Walter Piston was recognized in his lifetime as the ultimate musical craftsman, producing a body of orchestral and chamber work distinguished by its quintessential neo-classic qualities of clarity and proportion. Also a noted educator, Piston taught at Harvard from 1926 to 1960 and wrote three significant music textbooks: Harmony (1941), Counterpoint (1947), and Orchestration (1955). Among Piston's many noted students were Elliott Carter, Leonard Bernstein, and Arthur Berger.

Following graduation from Harvard in 1924, Piston traveled to Paris for studies with Nadia Boulanger and Paul Dukas. There he became enamored of French neo-classicism and the later works of Faure and Roussel. A musical climate celebrating a revival of Bach and the discovery of jazz infiltrated his work. Returning to the United States, Piston developed a sophisticated and witty compositional style, capturing with precise accuracy the many cultural and philosophic trappings of his native New England. His Symphonies Nos. 3 and 7 earned him Pulitzers and works like the ballet suite The Incredible Flutist and Three New England Sketches brought popular success and renown for a musical style that struck a perfect balance between form and expression. Piston enjoyed a close working relationship with Serge Koussevitzky and the Boston Symphony Orchestra which commissioned several works from the composer.
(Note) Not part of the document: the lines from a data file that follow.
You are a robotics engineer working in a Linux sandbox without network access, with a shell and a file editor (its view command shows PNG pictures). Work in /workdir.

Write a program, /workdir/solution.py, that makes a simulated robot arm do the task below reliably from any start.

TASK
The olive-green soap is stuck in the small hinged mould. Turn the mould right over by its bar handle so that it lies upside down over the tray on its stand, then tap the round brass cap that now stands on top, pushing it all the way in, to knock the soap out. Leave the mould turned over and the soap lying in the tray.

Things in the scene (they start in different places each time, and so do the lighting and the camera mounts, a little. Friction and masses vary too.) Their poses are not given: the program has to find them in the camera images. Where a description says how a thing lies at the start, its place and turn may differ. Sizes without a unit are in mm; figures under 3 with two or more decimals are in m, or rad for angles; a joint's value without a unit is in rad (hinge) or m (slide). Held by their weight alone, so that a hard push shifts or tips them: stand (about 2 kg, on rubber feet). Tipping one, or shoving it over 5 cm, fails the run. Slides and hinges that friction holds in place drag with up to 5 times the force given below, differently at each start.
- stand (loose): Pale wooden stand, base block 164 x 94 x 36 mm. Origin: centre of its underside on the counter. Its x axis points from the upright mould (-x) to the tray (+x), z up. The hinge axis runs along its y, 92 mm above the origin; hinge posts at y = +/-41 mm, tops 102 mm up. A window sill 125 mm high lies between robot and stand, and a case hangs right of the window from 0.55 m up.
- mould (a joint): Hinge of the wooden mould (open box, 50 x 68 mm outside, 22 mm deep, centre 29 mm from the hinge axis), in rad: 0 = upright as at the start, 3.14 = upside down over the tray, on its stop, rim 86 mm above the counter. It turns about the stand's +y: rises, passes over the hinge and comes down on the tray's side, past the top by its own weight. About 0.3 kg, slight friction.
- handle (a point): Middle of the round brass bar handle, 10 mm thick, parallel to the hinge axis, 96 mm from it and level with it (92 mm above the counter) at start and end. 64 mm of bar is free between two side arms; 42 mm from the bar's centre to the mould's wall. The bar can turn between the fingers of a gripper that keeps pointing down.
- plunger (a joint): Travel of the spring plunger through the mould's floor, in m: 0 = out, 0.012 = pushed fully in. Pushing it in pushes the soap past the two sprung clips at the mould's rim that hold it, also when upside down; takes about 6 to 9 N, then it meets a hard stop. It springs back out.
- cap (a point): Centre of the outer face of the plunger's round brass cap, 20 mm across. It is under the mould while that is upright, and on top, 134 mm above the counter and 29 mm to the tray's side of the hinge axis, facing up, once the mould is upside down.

Among Piston's many awards and honors were three New York Music Critic's Circle Awards for his Symphony No. 2, Viola Concerto, and String Quartet No. 5, two Pulitzers, and eight honorary doctorates. He was elected to the American Institute and Academy of Arts and Letters and the American Academy of Arts and Sciences. A recent series of recordings has precipitated a revival of interest in Piston's work.

SAMUEL WARD

arr. by Carmen Dragon

Samuel Ward was an American organist and composer.

Ward studied music in New York and became an organist at Grace Episcopal Church in Newark in 1880. He is remembered for his hymn Materna (1882), which was used for the anthem America the Beautiful, with words by Katharine Lee Bates. However, Ward never met Bates. He died in 1903 in Newark and was buried in Mount Plea­sant Cem­e­te­ry. Ward was inducted into the Songwriters Hall of Fame in 1970.